I never said they were. I said that ideological "facts" are not good basis for evaluating technology, even if true.

Hundreds of years ago we were NOT a "loosely" Constitutional country.

Really? How about Alexander Hamilton's National Bank? Didn't that get established in 1791? I am fairly sure Hamilton supported a wide range of actions that were fairly loosely based on Constitution. Unless I have trouble counting, 2012-1791=221 years. Hundreds.

Isn't the whole argument about "implied" powers almost directly contrary to the Tenth Amendment? How could we claim that the US was strictly Constitutional when before Ratification was even completely people were using "implied" powers arguments to justify actions. The Federal Government could not even stay inside the STATED powers for the ratification period!

Sorry, I can't agree that the US was ever strictly Constitutional. But even if it was at some date in the past, it is no longer. Should we return to a more strict form? Sure. But that's ideology at this point.

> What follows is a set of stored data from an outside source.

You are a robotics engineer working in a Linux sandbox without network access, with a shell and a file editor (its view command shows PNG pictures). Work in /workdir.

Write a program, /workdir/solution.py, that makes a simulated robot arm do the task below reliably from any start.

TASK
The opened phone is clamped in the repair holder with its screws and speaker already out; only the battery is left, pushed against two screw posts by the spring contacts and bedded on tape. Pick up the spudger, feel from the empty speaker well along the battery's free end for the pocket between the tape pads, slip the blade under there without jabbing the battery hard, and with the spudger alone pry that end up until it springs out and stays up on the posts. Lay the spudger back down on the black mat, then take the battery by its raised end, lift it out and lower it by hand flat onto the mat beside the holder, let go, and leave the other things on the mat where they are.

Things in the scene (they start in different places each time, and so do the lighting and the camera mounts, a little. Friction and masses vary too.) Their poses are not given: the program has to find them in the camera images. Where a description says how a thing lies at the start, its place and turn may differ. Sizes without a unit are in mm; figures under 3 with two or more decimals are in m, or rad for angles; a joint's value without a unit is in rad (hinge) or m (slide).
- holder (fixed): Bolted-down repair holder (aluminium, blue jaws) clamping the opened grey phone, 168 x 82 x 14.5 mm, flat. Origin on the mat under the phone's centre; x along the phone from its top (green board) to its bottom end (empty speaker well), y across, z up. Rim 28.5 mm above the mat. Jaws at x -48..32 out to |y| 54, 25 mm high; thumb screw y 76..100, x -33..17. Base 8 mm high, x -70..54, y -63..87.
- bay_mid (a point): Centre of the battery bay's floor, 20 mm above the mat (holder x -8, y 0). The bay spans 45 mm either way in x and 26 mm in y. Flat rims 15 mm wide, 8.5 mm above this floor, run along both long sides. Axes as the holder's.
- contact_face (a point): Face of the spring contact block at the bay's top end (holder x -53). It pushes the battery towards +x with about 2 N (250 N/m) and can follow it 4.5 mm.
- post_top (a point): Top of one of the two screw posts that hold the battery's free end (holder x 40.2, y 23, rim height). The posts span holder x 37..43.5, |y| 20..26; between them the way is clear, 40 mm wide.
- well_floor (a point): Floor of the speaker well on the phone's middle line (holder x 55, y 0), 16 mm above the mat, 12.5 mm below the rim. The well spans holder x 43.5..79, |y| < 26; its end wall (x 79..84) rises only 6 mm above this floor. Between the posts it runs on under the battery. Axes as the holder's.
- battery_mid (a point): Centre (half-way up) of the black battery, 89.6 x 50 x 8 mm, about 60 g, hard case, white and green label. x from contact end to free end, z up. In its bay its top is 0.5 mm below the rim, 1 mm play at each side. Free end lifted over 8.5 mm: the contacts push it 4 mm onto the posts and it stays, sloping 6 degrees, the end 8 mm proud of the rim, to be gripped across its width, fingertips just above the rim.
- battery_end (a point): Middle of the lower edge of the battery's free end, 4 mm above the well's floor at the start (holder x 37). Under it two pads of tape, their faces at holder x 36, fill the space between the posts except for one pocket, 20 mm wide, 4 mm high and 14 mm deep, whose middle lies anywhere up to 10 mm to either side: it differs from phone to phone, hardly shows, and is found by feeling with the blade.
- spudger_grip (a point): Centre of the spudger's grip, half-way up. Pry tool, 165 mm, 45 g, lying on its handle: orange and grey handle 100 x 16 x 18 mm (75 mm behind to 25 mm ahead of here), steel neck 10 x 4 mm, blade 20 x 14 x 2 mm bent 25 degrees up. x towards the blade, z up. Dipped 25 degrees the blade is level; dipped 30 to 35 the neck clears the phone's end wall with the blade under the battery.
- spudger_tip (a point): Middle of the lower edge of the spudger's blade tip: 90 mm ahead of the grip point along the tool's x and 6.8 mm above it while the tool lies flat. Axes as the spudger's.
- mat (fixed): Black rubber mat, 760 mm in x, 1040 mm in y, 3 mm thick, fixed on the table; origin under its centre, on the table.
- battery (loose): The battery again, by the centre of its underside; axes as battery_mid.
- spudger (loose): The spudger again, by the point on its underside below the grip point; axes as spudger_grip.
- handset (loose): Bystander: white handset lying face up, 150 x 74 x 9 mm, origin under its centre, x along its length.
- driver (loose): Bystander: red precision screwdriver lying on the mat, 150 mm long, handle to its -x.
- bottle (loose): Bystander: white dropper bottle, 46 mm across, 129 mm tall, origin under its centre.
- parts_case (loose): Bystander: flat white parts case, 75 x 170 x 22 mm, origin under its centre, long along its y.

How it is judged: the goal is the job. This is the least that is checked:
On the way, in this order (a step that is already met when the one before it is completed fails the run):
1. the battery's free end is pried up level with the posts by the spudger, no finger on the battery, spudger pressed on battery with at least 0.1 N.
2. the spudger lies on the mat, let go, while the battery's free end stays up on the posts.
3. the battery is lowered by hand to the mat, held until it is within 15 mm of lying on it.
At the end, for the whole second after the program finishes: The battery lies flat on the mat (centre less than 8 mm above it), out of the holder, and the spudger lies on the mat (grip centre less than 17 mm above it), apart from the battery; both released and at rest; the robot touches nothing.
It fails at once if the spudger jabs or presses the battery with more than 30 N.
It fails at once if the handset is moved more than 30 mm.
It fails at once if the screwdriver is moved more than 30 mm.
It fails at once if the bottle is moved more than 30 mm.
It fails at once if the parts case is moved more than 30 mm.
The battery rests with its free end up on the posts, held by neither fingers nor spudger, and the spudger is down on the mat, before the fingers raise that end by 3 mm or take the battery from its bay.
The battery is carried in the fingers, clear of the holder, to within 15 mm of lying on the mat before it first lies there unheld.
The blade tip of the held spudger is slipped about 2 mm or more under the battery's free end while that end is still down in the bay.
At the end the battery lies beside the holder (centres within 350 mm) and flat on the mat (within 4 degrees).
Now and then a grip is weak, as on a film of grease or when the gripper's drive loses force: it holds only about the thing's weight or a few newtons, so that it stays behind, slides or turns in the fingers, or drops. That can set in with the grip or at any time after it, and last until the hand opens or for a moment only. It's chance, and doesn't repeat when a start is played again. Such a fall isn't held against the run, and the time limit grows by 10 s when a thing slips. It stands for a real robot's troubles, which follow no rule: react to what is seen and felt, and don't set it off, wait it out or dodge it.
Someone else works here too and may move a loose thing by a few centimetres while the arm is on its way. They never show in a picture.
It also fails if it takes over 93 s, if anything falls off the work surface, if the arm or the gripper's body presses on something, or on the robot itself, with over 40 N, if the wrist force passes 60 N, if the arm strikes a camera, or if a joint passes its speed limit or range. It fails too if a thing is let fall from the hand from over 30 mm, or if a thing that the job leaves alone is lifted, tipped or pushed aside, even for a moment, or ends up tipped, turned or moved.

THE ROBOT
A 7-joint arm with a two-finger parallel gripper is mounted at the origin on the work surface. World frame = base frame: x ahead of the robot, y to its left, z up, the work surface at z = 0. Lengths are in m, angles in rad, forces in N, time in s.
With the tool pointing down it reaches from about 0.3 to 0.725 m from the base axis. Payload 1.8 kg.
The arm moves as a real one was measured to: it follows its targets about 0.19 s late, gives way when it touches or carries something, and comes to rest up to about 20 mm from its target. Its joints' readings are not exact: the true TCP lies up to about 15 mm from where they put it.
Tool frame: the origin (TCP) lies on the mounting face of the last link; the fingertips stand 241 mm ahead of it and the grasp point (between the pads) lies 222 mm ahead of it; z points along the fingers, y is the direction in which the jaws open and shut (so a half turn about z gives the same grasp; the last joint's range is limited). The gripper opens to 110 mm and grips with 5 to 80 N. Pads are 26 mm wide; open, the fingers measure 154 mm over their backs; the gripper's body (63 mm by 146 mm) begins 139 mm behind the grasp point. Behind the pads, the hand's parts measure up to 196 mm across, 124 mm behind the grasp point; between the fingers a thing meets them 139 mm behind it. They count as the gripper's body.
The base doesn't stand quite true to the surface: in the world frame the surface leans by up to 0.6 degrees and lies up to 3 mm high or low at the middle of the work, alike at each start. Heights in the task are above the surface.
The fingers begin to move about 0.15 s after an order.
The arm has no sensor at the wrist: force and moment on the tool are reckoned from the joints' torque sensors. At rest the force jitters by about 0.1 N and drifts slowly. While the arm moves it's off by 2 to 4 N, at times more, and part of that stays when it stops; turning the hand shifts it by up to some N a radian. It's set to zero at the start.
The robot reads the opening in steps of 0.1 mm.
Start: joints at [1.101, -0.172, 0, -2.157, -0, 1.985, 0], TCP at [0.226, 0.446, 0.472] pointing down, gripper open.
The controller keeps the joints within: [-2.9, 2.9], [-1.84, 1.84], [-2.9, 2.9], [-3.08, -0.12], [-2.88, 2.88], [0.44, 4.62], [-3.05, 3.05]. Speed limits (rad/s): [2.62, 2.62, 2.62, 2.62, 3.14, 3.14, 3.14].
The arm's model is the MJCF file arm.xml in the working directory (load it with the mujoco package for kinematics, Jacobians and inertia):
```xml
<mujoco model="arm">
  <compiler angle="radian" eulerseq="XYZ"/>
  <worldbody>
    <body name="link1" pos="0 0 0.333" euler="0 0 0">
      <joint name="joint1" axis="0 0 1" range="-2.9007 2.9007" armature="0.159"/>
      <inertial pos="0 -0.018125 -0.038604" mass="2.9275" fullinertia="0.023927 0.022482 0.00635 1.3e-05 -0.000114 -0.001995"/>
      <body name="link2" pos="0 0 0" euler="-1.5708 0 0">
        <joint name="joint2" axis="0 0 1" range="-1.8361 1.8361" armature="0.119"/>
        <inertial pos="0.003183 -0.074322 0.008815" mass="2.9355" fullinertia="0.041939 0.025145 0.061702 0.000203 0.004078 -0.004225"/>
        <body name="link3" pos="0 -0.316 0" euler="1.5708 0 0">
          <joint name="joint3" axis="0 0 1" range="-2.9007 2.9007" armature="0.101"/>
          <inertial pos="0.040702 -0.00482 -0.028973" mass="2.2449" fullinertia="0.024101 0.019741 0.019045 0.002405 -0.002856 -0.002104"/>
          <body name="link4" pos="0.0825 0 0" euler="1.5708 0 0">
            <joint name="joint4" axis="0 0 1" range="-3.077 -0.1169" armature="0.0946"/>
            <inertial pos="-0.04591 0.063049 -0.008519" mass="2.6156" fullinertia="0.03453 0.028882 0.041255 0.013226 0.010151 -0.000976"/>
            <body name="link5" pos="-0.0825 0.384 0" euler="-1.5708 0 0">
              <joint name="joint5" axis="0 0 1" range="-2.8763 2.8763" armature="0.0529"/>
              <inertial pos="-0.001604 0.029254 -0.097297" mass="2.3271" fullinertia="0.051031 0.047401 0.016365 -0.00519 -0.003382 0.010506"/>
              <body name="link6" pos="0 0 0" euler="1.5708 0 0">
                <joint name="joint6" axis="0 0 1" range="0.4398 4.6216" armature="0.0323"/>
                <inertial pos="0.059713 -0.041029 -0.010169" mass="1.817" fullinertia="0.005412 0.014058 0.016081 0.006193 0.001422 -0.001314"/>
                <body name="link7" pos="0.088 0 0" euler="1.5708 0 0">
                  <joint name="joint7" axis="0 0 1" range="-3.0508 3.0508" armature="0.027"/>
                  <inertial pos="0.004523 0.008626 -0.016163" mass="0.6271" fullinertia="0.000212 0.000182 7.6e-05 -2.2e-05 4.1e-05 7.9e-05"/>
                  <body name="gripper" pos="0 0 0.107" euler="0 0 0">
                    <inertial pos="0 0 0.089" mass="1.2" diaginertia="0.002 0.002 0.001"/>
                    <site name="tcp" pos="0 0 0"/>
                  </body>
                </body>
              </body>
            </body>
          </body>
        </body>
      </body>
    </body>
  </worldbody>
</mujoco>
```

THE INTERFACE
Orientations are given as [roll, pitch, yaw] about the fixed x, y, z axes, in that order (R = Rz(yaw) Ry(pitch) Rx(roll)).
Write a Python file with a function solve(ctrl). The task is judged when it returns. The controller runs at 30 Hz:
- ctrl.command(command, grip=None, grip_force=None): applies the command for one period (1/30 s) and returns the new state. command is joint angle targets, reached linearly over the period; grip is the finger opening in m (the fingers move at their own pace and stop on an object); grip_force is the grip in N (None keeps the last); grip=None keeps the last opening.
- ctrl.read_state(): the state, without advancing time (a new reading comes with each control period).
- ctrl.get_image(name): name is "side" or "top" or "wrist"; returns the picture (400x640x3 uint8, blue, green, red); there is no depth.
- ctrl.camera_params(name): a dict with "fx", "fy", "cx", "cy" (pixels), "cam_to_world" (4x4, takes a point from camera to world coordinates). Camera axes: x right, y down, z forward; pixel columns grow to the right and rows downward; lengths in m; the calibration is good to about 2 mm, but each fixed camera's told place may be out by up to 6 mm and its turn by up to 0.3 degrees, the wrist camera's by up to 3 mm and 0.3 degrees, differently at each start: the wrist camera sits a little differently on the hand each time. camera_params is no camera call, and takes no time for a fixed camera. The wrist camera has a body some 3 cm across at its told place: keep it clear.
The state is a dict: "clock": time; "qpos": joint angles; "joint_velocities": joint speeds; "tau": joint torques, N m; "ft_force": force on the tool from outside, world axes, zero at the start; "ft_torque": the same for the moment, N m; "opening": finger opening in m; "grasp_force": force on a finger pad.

Clearly there is no real world mechanism that has acted to force the US government to stay strictly adhered to the Constitution.

RE: interesting
By Reclaimer77 on 2/15/2012 9:13:51 PM , Rating: 1
If forced to choose between ideology and your apathy, I'll pick ideology.

RE: interesting
By Keeir on 2/16/2012 1:57:57 PM , Rating: 2
If forced to choose between ideology and your apathy, I'll pick ideology.

I am not sure how acknowledging reality is "apathy"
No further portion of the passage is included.